I put the oil lamp to its lowest setting and closed my eyes. But sleep wouldn’t come, and I fell to listening to the country sounds — the many desperate rustlings, scufflings and screechings. The chimes of midnight floated up from the village, and I walked over to the chair on which I’d left my suit-coat. I took out the papers and read again from the memories of Hugh Lambert: And so we began to avoid each other more than ever. If father was in the country, then I made it my business to be in London, and vice versa. According to Ponder we were like the opposing carriages of a funicular railway. ‘I will run up to London,’ I would say, but I could never say it lightly. Father told me often enough that this was one of my troubles: ‘Too much London,’ and it’s true that upon returning from a spell there, I would lie awake at night, still somehow hearing the heavy roll of the traffic, as though the city were an infection not lightly to be shaken off. Indeed, the…
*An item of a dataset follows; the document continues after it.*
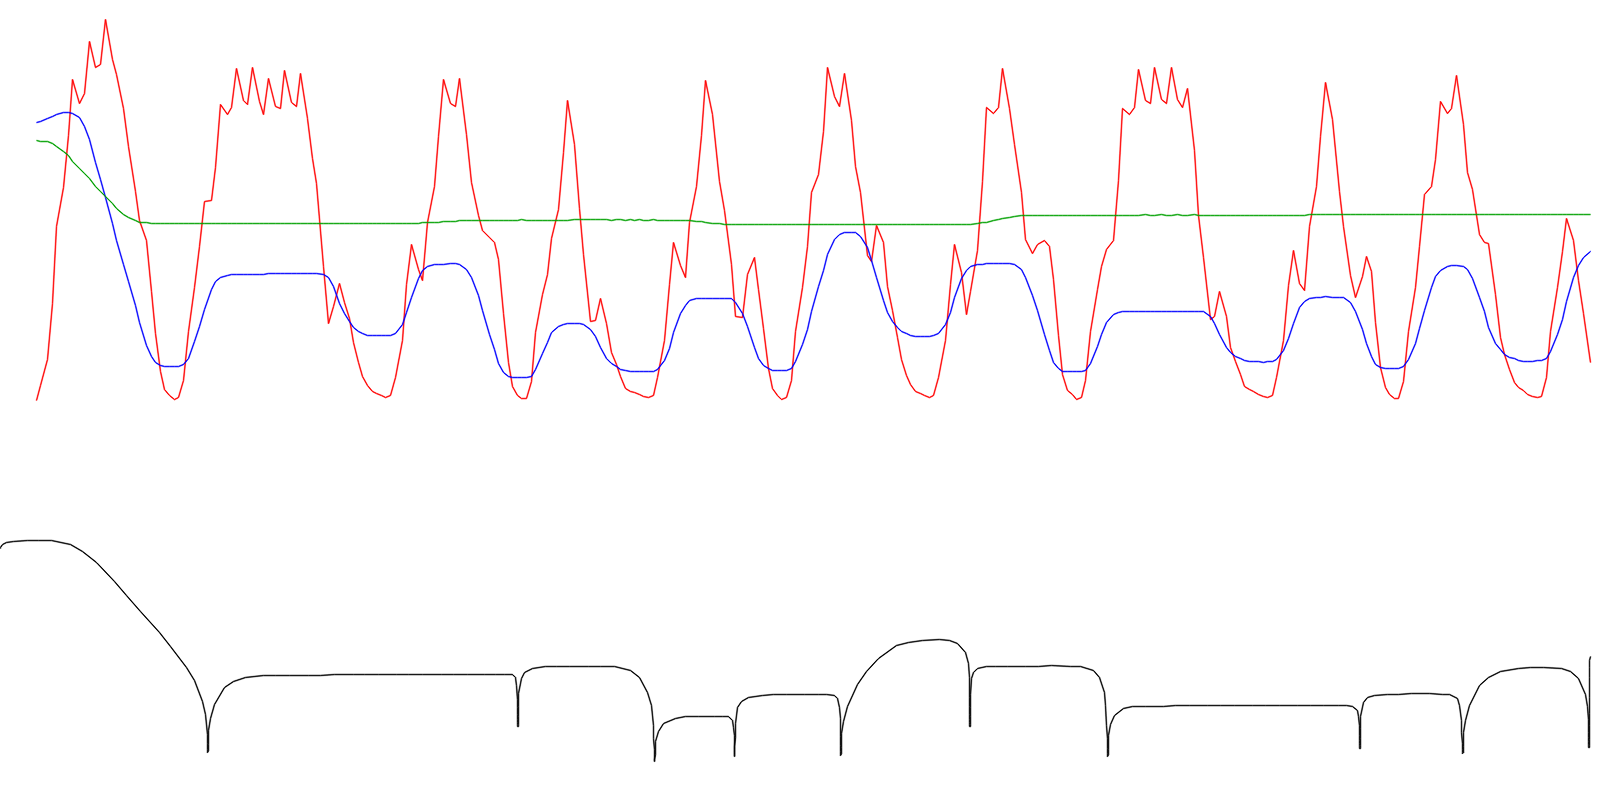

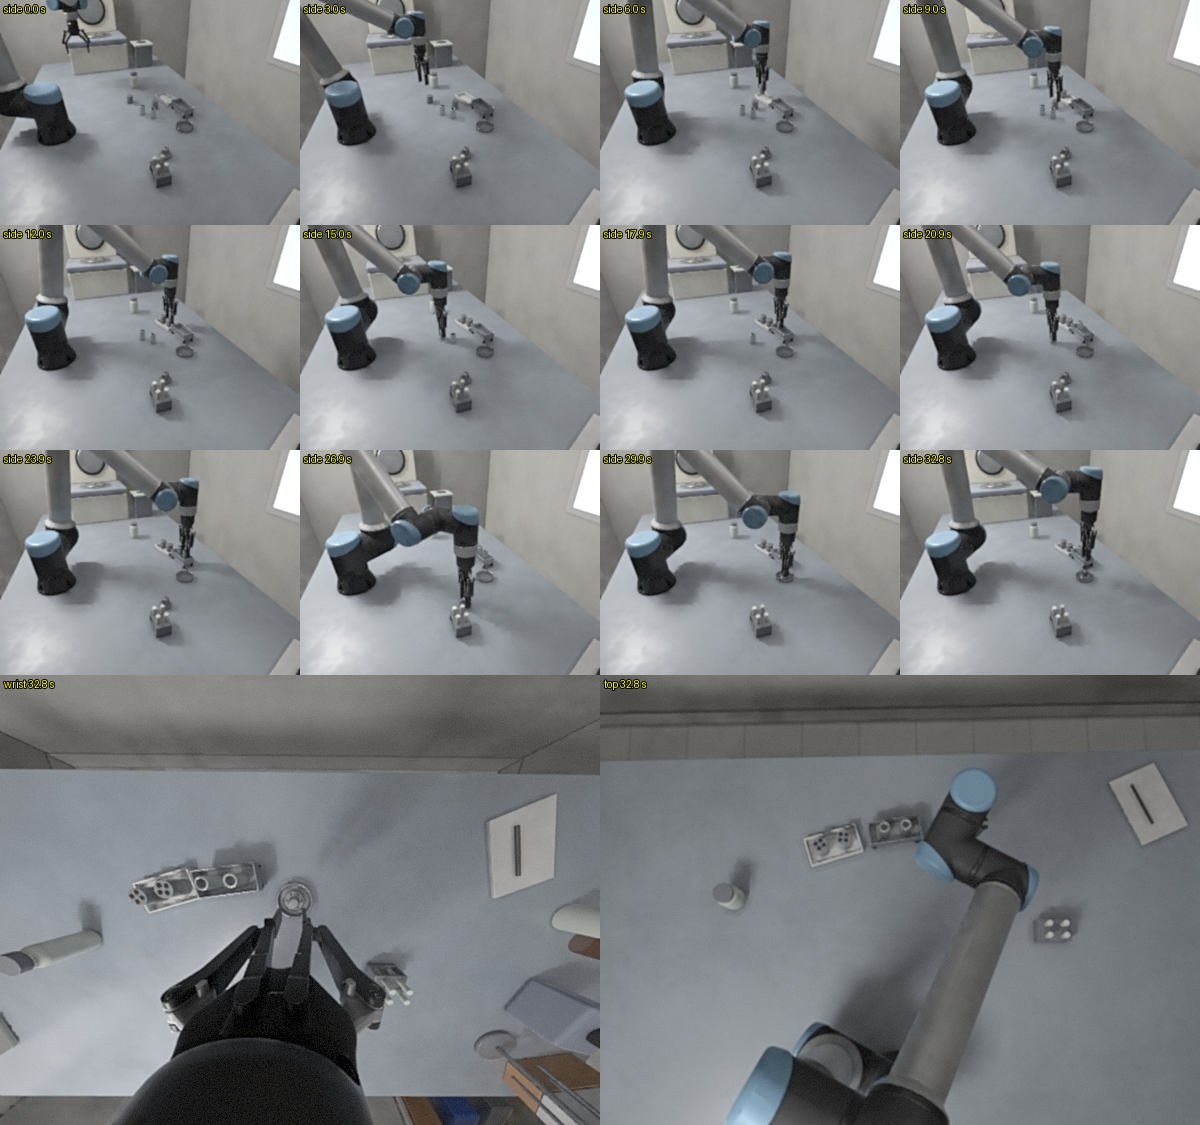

I could not read the next few lines. I shuffled the pages, and read: She is a treasure, but he… His speech I find a kind of chloroform. When he addresses me, I drift off, and every other sound supersedes him: the babbling of a nightingale, the wind rattling at the window panes of the inn. He is often in drink, of course, but the defect in his speech has some deeper cause. On the farm, I was never required to speak to him. He was always on the other side of a field, working happily. And no wonder… how beautiful that place was! A farm under sycamores, and with a rookery in each corner. Does Mr Handley drink to bury the pain of its loss? I do not know. The man is incomprehensible to me, but it is all I can do when in his presence not to apologise continually for father’s conduct.

I put aside the papers.

Sir George had removed the Handleys from one of the estate farms, and given them The Angel instead. I had already had this from the boy Mervyn. Was the inn fair compensation for the farm? Would the loss of the farm make a motive for murder?

What did John Lambert know about it all? And what did he aim to do about it?

I walked towards the window with a fast-beating heart, and pushed aside the curtain. But there was only the violet night, and the building heat.